Li Liao1, Zhongwei Li2
1lliao@cis.udel.edu, University of Delaware; 2zli@fau.edu, Florida Atlantic University

Antisense oligonucleotides (AO) can specifically inactivate expression of a gene by binding to its mRNA. This regulatory effect of AO has been explored as potential therapeutic applications. It is therefore of great importance to understand what factors may affect the interaction of AO and the target RNAs. Previous studies suggested that activities of AO are affected by the local structure of the target RNA. In this work, we have conducted a statistical analysis on a set of 349 oligonucleotides whose activities of inactivating various mRNA targets were reported (http://antisense.genetics.utah.edu). We analyzed the secondary structures of the target RNA sequences using the program RNAFold from Vienna RNA Package.
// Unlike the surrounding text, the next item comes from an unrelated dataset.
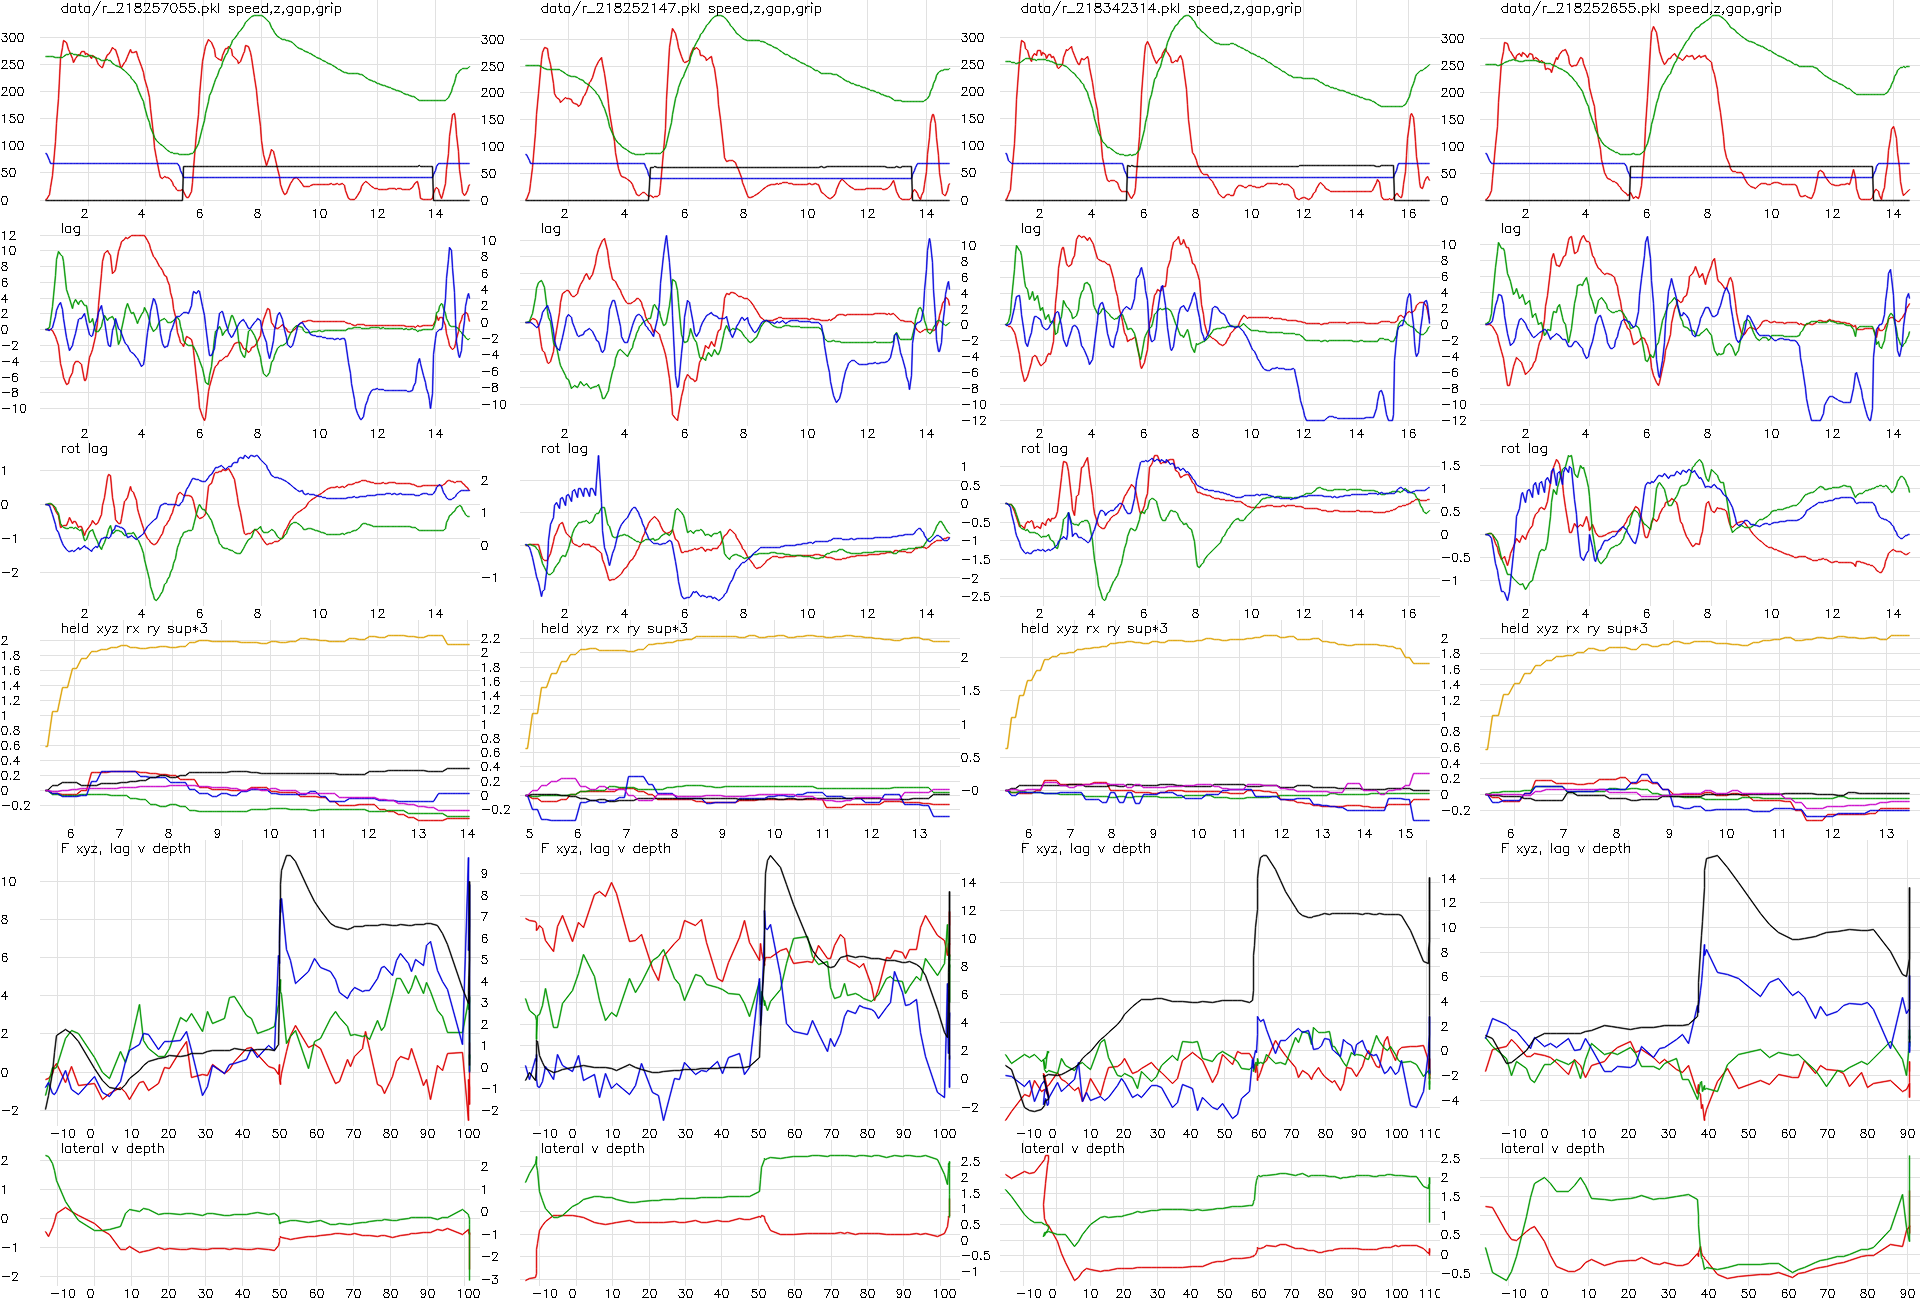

AO and RNA targets are classified into five categories according to the predicted RNA local structural features at or close to the binding sites. Statistical analysis showed that the activities of AO are correlated with those local secondary structural features. High activity is more likely to occur at hairpin of multi-branched loops with flanking stems than at bulge loops or linear regions. Further analysis of sequences clearly representing various structural categories, and verification of the predictions by biochemical experiments will facilitate understanding of the interaction. The result will be useful for designing AO and other therapeutic RNA species.